These standards from Strickland for determining deficient performance and prejudice, are, of course, the standards for an eventual review of the merits of the underlying IAC claim. The first Martinez prong is not the same as a merits review; rather, it is more akin to a preliminary review of a Strickland claim for purposes of determining whether a certificate of appealability should issue. See Martinez, 132 S.Ct. at 1318-19. Therefore, a court may conclude that a claim is substantial when a petitioner has shown that "resolution" of the merits of the Strickland claim would be "debatable amongst jurists of reason" or that the issues presented are "adequate to deserve encouragement to proceed further." Miller-El, 537 U.S. at 336 (internal quotation marks omitted). Thus, the first prong of Martinez requires the district court to review but not determine whether trial counsel's acts or omissions resulted in deficient performance and in a reasonable probability of prejudice, and to determine only whether resolution of the merits of the claim would be debatable among jurists of reason and whether the issues are deserving enough to encourage further pursuit of them.

A second necessary prong of Martinez is a showing that the petitioner had no counsel on initial PCR review, or that PCR counsel was "ineffective under the standards of Strickland. " 132 S.Ct. at 1318; see Trevino, 133 S.Ct. at 1918. "Ineffectiveness" is a term defined by Strickland as deficient performance and a reasonable probability of prejudice caused by the deficient performance. 466 U.S. at 694 , 700.

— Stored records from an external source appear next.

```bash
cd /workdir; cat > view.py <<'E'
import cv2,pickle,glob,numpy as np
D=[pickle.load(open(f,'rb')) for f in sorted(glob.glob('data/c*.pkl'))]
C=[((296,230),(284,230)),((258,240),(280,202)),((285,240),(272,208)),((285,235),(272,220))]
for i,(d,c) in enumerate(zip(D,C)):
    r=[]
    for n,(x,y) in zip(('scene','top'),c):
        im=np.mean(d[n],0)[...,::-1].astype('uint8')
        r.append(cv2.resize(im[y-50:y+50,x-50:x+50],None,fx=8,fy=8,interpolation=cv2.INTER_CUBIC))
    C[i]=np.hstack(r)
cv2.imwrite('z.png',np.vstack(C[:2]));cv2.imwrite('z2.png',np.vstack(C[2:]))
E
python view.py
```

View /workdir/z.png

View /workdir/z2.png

As to deficient performance, not just any error or omission of PCR counsel will be deemed "deficient performance" that will satisfy Martinez; if the PCR "attorney in the initial-review collateral proceeding did not perform below constitutional standards, " the PCR attorney's performance does not constitute "cause." 132 S.Ct. at 1319. The Strickland standards for analyzing deficient performance set forth above apply with equal force to PCR counsel in the context of a Martinez argument.

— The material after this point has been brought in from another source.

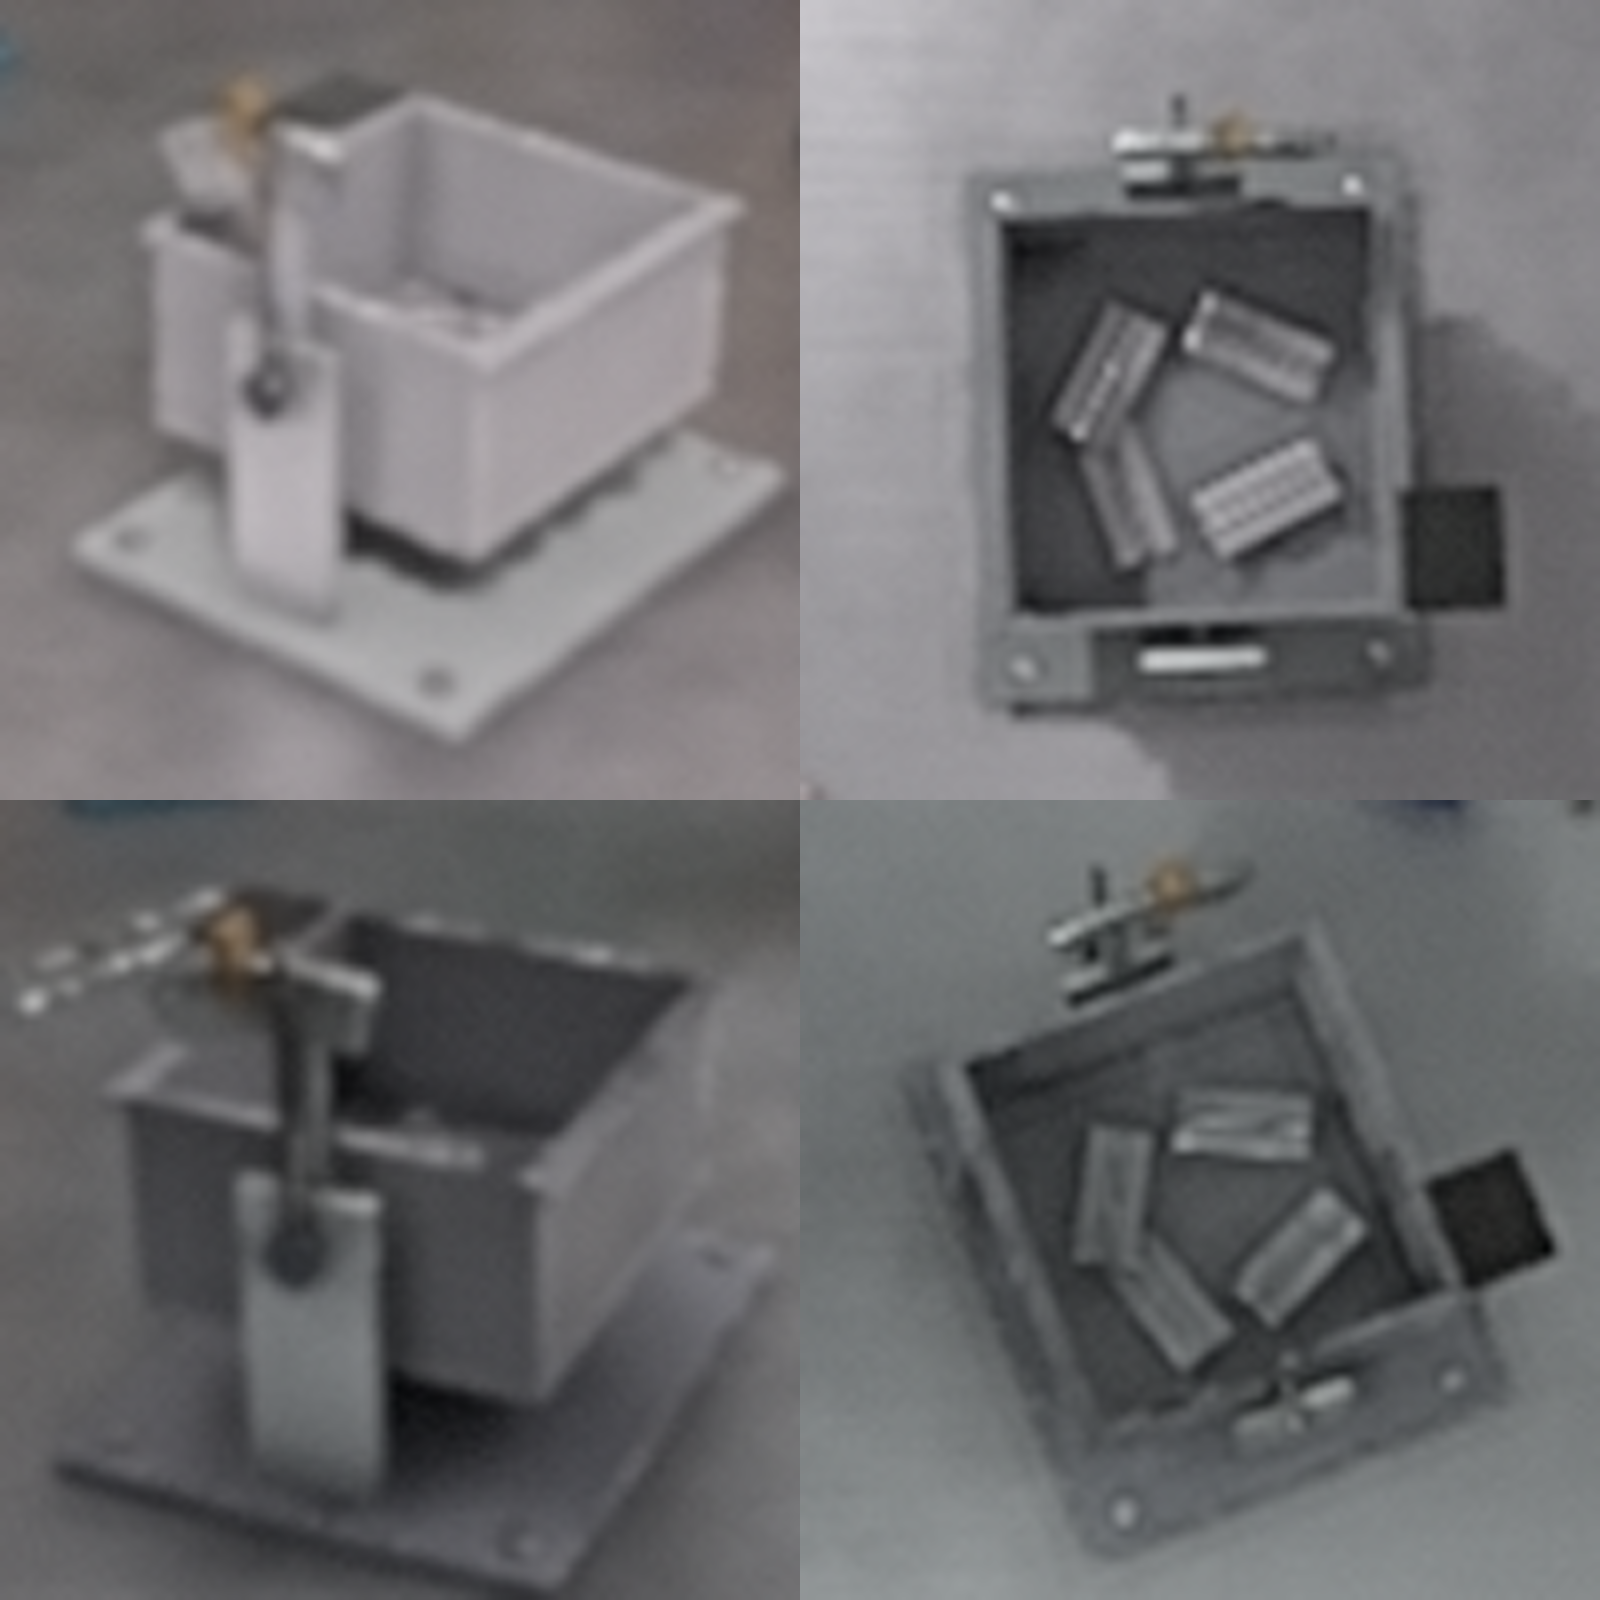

As to prejudice, in Detrich v. Ryan, ___ F.3d ___, 2013 WL 4712729, at *6 (9th Cir. 2013) (en banc) (plurality opinion), a plurality of judges concluded that "[a] prisoner need not show actual prejudice resulting from his PCR counsel's deficient performance, over and above his required showing that the trial-counsel IAC claim be substantial' under the first Martinez requirement." Those judges reasoned:

If a prisoner who had PCR counsel were required to show prejudice, in the ordinary Strickland sense, resulting from his PCR counsel's deficient performance in order to satisfy the second Martinez requirement, the prisoner would have to show, as a condition for excusing his procedural default of a claim, that he would succeed on the merits of that same claim. But if a prisoner were required to show that the defaulted trial-counsel IAC claims fully satisfied Strickland in order to satisfy the second Martinez requirement, this would render superfluous the first Martinez requirement of showing that the underlying Strickland claims were "substantial"-that is, that they merely had "some merit." See Martinez, 132 S.Ct. at 1318-19.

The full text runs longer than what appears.